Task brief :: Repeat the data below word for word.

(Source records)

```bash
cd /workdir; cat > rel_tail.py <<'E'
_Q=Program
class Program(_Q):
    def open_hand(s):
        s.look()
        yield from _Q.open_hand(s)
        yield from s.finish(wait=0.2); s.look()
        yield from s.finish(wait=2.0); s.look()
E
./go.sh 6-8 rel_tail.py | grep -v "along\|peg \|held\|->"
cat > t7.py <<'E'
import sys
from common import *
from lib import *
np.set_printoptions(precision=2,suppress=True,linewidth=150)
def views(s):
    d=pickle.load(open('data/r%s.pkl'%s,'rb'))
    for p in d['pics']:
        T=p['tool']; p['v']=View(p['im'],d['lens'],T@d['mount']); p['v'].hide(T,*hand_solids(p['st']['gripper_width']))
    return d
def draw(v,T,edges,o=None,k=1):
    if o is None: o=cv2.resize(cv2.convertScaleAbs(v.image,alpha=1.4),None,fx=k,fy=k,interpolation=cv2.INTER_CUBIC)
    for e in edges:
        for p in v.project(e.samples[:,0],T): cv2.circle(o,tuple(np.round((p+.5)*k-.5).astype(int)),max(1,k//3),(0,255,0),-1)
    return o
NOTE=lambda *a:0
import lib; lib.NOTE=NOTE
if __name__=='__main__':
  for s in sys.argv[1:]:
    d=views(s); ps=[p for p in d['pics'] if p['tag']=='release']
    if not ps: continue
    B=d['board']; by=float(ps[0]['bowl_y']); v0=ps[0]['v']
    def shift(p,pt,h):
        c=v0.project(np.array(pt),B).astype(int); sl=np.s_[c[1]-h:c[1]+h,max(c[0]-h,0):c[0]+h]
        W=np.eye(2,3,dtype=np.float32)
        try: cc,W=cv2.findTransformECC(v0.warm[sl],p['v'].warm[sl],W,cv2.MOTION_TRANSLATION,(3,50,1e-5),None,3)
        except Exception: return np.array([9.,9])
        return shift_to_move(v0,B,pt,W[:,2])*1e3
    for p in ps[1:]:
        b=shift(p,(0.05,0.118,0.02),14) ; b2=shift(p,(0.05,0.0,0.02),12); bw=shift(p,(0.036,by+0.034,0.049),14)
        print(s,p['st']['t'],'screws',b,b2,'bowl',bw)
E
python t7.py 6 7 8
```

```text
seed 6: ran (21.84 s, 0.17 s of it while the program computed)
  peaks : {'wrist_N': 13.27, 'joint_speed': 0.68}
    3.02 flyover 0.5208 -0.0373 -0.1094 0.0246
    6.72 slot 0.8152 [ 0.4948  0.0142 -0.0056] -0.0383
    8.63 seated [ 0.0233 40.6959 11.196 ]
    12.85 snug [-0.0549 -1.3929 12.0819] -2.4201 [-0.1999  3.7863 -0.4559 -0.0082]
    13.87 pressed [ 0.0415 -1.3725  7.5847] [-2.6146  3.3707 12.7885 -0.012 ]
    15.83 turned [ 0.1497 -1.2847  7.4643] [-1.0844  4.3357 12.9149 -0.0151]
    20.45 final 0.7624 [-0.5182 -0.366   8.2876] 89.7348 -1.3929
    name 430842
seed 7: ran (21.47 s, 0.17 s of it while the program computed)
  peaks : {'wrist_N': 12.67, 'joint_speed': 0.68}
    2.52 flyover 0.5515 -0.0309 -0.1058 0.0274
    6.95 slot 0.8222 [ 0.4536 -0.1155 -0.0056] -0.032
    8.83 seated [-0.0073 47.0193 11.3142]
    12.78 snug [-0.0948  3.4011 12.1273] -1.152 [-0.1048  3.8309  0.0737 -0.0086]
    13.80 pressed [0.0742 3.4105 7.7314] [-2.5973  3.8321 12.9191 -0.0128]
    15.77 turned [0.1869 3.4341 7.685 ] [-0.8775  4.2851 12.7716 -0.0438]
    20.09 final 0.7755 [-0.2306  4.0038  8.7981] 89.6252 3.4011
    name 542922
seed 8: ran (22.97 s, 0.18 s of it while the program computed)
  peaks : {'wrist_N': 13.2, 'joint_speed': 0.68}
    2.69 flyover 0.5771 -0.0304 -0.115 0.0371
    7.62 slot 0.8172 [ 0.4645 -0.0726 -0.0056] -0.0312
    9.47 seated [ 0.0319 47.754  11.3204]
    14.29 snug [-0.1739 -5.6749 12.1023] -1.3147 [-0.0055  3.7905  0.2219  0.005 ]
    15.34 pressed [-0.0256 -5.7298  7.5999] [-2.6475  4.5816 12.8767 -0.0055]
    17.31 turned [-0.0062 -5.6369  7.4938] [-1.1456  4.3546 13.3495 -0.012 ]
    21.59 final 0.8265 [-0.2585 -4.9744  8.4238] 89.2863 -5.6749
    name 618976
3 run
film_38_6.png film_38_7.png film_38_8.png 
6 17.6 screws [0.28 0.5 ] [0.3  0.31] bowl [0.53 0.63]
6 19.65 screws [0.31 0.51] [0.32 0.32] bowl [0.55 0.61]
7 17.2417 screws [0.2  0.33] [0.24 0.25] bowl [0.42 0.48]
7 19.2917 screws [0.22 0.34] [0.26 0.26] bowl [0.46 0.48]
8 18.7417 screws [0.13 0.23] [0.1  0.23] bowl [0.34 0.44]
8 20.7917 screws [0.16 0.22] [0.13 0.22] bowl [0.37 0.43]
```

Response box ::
```bash
cd /workdir; cat > rel_tail.py <<'E'
_Q=Program
class Program(_Q):
    def open_hand(s):
        s.look()
        yield from _Q.open_hand(s)
        yield from s.finish(wait=0.2); s.look()
        yield from s.finish(wait=2.0); s.look()
E
./go.sh 6-8 rel_tail.py | grep -v "along\|peg \|held\|->"
cat > t7.py <<'E'
import sys
from common import *
from lib import *
np.set_printoptions(precision=2,suppress=True,linewidth=150)
def views(s):
    d=pickle.load(open('data/r%s.pkl'%s,'rb'))
    for p in d['pics']:
        T=p['tool']; p['v']=View(p['im'],d['lens'],T@d['mount']); p['v'].hide(T,*hand_solids(p['st']['gripper_width']))
    return d
def draw(v,T,edges,o=None,k=1):
    if o is None: o=cv2.resize(cv2.convertScaleAbs(v.image,alpha=1.4),None,fx=k,fy=k,interpolation=cv2.INTER_CUBIC)
    for e in edges:
        for p in v.project(e.samples[:,0],T): cv2.circle(o,tuple(np.round((p+.5)*k-.5).astype(int)),max(1,k//3),(0,255,0),-1)
    return o
NOTE=lambda *a:0
import lib; lib.NOTE=NOTE
if __name__=='__main__':
  for s in sys.argv[1:]:
    d=views(s); ps=[p for p in d['pics'] if p['tag']=='release']
    if not ps: continue
    B=d['board']; by=float(ps[0]['bowl_y']); v0=ps[0]['v']
    def shift(p,pt,h):
        c=v0.project(np.array(pt),B).astype(int); sl=np.s_[c[1]-h:c[1]+h,max(c[0]-h,0):c[0]+h]
        W=np.eye(2,3,dtype=np.float32)
        try: cc,W=cv2.findTransformECC(v0.warm[sl],p['v'].warm[sl],W,cv2.MOTION_TRANSLATION,(3,50,1e-5),None,3)
        except Exception: return np.array([9.,9])
        return shift_to_move(v0,B,pt,W[:,2])*1e3
    for p in ps[1:]:
        b=shift(p,(0.05,0.118,0.02),14) ; b2=shift(p,(0.05,0.0,0.02),12); bw=shift(p,(0.036,by+0.034,0.049),14)
        print(s,p['st']['t'],'screws',b,b2,'bowl',bw)
E
python t7.py 6 7 8
```

```text
seed 6: ran (21.84 s, 0.17 s of it while the program computed)
  peaks : {'wrist_N': 13.27, 'joint_speed': 0.68}
    3.02 flyover 0.5208 -0.0373 -0.1094 0.0246
    6.72 slot 0.8152 [ 0.4948  0.0142 -0.0056] -0.0383
    8.63 seated [ 0.0233 40.6959 11.196 ]
    12.85 snug [-0.0549 -1.3929 12.0819] -2.4201 [-0.1999  3.7863 -0.4559 -0.0082]
    13.87 pressed [ 0.0415 -1.3725  7.5847] [-2.6146  3.3707 12.7885 -0.012 ]
    15.83 turned [ 0.1497 -1.2847  7.4643] [-1.0844  4.3357 12.9149 -0.0151]
    20.45 final 0.7624 [-0.5182 -0.366   8.2876] 89.7348 -1.3929
    name 430842
seed 7: ran (21.47 s, 0.17 s of it while the program computed)
  peaks : {'wrist_N': 12.67, 'joint_speed': 0.68}
    2.52 flyover 0.5515 -0.0309 -0.1058 0.0274
    6.95 slot 0.8222 [ 0.4536 -0.1155 -0.0056] -0.032
    8.83 seated [-0.0073 47.0193 11.3142]
    12.78 snug [-0.0948  3.4011 12.1273] -1.152 [-0.1048  3.8309  0.0737 -0.0086]
    13.80 pressed [0.0742 3.4105 7.7314] [-2.5973  3.8321 12.9191 -0.0128]
    15.77 turned [0.1869 3.4341 7.685 ] [-0.8775  4.2851 12.7716 -0.0438]
    20.09 final 0.7755 [-0.2306  4.0038  8.7981] 89.6252 3.4011
    name 542922
seed 8: ran (22.97 s, 0.18 s of it while the program computed)
  peaks : {'wrist_N': 13.2, 'joint_speed': 0.68}
    2.69 flyover 0.5771 -0.0304 -0.115 0.0371
    7.62 slot 0.8172 [ 0.4645 -0.0726 -0.0056] -0.0312
    9.47 seated [ 0.0319 47.754  11.3204]
    14.29 snug [-0.1739 -5.6749 12.1023] -1.3147 [-0.0055  3.7905  0.2219  0.005 ]
    15.34 pressed [-0.0256 -5.7298  7.5999] [-2.6475  4.5816 12.8767 -0.0055]
    17.31 turned [-0.0062 -5.6369  7.4938] [-1.1456  4.3546 13.3495 -0.012 ]
    21.59 final 0.8265 [-0.2585 -4.9744  8.4238] 89.2863 -5.6749
    name 618976
3 run
film_38_6.png film_38_7.png film_38_8.png 
6 17.6 screws [0.28 0.5 ] [0.3  0.31] bowl [0.53 0.63]
6 19.65 screws [0.31 0.51] [0.32 0.32] bowl [0.55 0.61]
7 17.2417 screws [0.2  0.33] [0.24 0.25] bowl [0.42 0.48]
7 19.2917 screws [0.22 0.34] [0.26 0.26] bowl [0.46 0.48]
8 18.7417 screws [0.13 0.23] [0.1  0.23] bowl [0.34 0.44]
8 20.7917 screws [0.16 0.22] [0.13 0.22] bowl [0.37 0.43]
```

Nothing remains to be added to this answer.